点々と道を照らす街灯は、闇に紛れようとする二人を許さなかった。しかし、きっちゃんの顔は暗闇に消え、再び街灯に照らされる時には先ほどの顔とは異なっていた。
顔だけではない。着ている衣服さえも違っていた。
丸い顔に愛嬌のあるアーモンドの瞳。加えて、服装はスカートに暖かそうなニットを着込んでいる。
「これで、ばれないだろ」
もし誰か常識のある人が見ていたら、自分の目を疑うかもしれない。魔術かなんかだと答える輩はいないだろう。

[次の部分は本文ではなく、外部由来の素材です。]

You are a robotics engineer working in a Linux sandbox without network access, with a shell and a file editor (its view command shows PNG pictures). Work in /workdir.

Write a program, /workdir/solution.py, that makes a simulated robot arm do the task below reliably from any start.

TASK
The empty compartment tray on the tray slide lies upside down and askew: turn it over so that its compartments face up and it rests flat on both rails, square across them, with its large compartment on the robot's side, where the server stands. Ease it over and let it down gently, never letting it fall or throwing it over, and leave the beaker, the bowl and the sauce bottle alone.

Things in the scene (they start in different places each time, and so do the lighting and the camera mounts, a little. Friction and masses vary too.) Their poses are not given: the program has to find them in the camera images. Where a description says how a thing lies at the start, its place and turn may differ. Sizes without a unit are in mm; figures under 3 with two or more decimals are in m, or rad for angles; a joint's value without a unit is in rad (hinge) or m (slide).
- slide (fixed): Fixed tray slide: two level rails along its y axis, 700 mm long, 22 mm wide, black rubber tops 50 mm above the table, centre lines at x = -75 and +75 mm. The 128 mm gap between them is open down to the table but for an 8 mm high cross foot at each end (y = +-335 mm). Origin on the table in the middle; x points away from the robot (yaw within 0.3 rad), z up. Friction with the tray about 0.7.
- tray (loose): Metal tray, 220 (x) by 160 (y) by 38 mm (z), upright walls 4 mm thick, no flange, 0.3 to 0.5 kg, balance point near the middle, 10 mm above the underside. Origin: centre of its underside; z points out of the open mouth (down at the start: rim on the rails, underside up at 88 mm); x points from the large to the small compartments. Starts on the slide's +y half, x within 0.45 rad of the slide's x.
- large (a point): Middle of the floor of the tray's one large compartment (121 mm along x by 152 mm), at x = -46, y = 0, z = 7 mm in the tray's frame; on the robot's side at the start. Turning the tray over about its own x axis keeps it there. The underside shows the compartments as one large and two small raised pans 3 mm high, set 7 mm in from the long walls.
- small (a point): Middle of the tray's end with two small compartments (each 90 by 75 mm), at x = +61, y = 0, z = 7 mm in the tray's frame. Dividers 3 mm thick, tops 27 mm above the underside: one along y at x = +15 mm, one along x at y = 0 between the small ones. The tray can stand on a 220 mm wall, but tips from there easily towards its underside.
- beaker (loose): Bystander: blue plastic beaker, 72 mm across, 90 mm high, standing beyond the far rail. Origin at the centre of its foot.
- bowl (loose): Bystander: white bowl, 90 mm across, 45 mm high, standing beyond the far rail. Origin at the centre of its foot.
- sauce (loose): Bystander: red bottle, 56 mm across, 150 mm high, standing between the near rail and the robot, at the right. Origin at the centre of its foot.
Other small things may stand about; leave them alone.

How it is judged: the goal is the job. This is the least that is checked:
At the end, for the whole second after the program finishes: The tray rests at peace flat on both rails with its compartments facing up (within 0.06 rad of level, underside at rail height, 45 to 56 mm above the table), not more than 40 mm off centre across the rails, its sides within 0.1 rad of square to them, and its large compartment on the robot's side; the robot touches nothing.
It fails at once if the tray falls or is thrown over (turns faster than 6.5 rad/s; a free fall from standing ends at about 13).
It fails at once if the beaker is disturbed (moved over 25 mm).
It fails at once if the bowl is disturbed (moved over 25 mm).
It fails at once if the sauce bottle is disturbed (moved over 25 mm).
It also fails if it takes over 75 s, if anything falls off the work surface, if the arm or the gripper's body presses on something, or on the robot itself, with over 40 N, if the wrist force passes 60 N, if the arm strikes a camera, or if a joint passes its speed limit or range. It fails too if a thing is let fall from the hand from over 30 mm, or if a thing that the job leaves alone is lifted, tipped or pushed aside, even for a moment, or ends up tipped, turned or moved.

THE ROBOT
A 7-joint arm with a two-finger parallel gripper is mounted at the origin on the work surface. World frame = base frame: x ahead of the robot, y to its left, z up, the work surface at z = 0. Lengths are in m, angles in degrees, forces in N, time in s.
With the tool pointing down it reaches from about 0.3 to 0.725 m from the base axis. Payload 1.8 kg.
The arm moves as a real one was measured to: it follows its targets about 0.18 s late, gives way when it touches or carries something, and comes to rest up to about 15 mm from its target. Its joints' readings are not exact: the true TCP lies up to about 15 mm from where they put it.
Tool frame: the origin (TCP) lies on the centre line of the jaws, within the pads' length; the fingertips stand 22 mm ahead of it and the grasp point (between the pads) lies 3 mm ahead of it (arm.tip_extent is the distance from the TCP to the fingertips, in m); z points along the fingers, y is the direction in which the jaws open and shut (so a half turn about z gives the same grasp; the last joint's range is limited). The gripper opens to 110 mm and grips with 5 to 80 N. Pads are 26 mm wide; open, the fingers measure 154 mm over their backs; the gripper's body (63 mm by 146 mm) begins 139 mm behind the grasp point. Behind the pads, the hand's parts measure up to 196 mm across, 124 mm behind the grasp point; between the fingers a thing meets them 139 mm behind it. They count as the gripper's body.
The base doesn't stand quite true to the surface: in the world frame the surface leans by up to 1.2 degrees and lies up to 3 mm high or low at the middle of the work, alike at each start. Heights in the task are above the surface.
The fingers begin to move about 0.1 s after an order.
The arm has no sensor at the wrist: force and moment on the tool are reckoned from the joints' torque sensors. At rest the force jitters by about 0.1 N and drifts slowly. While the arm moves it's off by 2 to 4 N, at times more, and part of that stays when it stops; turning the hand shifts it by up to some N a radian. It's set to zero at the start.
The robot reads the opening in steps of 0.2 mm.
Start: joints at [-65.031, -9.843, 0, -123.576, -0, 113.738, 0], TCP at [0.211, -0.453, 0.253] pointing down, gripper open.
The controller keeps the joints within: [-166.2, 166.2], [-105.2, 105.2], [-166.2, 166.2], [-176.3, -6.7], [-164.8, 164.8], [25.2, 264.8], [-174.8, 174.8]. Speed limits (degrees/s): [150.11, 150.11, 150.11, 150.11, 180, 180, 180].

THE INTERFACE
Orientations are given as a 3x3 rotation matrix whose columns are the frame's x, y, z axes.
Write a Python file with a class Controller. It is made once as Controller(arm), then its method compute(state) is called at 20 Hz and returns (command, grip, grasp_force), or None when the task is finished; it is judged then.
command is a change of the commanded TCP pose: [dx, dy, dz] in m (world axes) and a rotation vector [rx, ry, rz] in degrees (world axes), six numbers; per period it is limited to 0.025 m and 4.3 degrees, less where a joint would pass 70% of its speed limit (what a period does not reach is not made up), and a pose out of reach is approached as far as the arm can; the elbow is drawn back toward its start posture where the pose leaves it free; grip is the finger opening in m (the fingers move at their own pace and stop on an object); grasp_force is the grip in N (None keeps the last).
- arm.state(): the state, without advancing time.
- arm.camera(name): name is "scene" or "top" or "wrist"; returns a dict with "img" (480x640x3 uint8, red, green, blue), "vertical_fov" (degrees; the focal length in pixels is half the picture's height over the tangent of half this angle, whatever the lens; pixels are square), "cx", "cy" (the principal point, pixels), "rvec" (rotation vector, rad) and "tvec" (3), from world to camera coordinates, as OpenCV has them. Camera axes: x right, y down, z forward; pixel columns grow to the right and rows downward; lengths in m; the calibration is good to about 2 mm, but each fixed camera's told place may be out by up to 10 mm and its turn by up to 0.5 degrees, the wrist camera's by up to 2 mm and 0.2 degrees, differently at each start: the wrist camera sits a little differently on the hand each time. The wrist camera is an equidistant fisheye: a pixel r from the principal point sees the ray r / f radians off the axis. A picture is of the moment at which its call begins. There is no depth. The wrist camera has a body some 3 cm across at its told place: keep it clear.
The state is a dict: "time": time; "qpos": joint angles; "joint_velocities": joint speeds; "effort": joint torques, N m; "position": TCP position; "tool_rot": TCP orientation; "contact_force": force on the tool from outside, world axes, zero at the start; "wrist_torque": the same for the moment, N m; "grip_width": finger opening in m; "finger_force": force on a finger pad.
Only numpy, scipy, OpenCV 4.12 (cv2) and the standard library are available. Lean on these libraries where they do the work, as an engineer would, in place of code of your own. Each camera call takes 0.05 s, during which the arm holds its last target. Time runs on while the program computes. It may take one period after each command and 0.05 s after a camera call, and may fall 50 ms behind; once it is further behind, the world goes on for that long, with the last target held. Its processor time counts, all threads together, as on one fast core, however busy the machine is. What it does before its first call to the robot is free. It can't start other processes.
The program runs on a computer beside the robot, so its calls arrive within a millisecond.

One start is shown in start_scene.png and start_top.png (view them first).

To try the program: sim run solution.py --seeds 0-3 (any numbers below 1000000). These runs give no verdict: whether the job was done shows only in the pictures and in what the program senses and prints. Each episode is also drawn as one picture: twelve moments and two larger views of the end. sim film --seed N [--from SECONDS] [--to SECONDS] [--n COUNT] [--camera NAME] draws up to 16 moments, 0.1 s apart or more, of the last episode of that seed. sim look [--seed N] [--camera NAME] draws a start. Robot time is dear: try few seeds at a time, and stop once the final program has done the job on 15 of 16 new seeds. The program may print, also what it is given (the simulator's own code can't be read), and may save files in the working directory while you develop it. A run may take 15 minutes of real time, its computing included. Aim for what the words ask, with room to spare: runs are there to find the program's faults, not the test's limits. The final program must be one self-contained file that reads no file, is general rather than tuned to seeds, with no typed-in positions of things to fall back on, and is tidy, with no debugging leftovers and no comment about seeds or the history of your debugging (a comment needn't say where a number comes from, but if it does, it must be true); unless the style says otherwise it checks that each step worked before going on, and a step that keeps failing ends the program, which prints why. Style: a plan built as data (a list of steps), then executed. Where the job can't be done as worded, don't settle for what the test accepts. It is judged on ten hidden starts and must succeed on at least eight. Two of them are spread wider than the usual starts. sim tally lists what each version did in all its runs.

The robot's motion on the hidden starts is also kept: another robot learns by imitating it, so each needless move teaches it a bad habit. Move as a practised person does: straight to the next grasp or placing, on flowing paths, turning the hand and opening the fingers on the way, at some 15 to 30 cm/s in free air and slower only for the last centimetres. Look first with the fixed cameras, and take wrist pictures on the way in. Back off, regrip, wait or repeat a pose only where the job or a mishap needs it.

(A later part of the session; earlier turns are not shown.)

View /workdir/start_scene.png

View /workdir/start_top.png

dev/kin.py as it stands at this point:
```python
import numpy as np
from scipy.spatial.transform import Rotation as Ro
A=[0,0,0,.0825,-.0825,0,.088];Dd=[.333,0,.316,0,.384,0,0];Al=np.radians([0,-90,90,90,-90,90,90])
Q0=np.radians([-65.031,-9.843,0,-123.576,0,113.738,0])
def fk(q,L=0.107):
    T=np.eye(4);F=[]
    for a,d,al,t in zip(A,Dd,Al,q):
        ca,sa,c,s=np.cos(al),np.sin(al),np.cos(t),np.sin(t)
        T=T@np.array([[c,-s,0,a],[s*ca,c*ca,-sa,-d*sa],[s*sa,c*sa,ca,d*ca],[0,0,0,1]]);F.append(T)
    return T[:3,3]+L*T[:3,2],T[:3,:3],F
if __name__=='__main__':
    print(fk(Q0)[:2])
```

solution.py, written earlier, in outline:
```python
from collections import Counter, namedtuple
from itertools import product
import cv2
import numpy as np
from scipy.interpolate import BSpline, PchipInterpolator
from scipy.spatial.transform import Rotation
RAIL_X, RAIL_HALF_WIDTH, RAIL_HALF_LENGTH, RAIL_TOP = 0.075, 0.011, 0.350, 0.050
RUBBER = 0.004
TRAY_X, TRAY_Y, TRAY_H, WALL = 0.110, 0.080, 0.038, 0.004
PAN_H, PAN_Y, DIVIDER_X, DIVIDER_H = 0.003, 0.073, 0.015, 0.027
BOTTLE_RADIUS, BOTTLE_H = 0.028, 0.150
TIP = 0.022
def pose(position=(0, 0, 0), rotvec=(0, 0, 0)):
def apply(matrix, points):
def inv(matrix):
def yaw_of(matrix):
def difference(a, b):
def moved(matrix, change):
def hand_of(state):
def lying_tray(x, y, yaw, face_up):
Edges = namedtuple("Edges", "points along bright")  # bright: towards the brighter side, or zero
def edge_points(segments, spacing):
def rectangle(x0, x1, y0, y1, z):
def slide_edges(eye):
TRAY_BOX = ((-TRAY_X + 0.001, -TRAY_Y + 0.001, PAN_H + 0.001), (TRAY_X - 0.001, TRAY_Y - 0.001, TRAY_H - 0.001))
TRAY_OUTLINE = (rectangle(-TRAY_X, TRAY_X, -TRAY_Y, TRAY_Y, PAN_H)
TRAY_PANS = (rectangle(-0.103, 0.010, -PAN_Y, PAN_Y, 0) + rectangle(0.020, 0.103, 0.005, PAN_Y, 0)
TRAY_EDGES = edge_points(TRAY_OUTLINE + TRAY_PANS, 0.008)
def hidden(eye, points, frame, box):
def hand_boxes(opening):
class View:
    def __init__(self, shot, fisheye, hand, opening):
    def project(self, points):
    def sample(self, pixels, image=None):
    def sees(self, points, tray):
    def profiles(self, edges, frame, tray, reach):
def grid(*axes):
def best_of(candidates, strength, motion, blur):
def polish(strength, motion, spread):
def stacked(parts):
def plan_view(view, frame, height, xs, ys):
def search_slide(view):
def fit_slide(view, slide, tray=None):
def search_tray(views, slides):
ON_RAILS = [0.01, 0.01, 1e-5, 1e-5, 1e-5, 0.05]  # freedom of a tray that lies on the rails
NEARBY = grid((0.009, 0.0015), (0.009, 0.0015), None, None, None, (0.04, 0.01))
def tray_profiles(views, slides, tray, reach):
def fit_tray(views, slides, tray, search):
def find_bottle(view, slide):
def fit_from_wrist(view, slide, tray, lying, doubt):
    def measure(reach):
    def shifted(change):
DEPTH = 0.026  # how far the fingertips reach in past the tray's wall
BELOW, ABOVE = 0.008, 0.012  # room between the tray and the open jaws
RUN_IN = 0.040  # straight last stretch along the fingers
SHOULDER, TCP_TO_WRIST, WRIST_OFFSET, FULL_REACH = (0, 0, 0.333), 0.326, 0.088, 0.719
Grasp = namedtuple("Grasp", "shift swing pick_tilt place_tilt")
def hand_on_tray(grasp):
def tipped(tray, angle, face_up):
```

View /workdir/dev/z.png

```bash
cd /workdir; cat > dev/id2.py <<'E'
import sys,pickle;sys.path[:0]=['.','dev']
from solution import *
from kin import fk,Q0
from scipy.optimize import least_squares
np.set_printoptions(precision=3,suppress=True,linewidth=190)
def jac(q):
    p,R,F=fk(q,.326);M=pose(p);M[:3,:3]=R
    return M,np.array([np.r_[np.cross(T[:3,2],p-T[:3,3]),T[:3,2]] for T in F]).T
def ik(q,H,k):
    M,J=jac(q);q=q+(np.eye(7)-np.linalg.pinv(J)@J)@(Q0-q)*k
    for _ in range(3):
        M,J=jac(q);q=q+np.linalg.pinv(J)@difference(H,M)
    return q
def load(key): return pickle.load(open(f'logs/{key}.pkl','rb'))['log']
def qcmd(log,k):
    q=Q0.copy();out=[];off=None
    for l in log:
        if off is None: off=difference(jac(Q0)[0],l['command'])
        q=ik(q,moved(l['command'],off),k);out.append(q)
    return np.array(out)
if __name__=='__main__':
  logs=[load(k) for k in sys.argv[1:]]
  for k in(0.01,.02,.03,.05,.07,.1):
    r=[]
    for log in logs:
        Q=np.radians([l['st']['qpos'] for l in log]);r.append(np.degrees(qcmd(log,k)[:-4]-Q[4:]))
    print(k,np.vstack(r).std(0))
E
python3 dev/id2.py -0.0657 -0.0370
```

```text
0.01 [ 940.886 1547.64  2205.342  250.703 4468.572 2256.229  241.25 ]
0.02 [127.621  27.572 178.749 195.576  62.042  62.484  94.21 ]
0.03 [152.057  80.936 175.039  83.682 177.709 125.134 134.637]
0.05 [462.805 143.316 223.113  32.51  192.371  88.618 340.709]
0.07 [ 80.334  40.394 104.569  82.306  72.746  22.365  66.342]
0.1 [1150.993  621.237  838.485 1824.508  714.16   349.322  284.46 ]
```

そんなものは存在しない、きっと口を揃えてそう答えるからだ。
しかし、タキチの血相が変えた。
「後ろでヤツが見ているかもしれないのに、なんて無茶を」
「ヤツだななんて大袈裟な。ここまで姿かたちを変えりゃあ、違う人間だと思うさ」
「言いたかないが、その格好に革靴は似合わんぜ」
タキチが指摘すると、きっちゃんは歩きながら再び闇に姿を隠す。そして街灯に照らされる頃にはキャメル色のブーツに履物が変わっていた。
「上手かろう。俺の術は」
「女の恰好なら、私だ」
「私の術は」
誇らしげな友人を、タキチは愛おしそうに見やる。
「十年よりも、もっと前からきっちゃんの技は俺には敵わないよ」
二人は十年の歳月を感じさせない距離で歩みを止めない。しかし、進んでも進んでもついてくる足跡は消えなかった。
むしろ、一人分増えたのだ。
もう一人もヒールだが、気配を感じさせない足音。
「増えたな」
「やばいぞ」
きっちゃんとタキチは再び顔を見合わせる。歩きながら、この素振りももう飽きたころだった。
金はちゃんと払った。なのになぜこんな目に合わなきゃならない。
きっちゃんはまだしも、大柄なタキチをつけ回すなんて正気ではない。人間の恨みを買うことはここ3000年、やりたい放題してきたが、ここ最近は悪事をしていないはずだ。
「弱ったなあ」
「殺して食っちまうか」
タキチが物騒なことを言う。しかし、まんざらでもないような雰囲気だった。
埒が明かない。延々と町を歩くことは出来ない。
「タキチ」
「おう」
男の口から覗く歯が、獣の如く鋭く光る。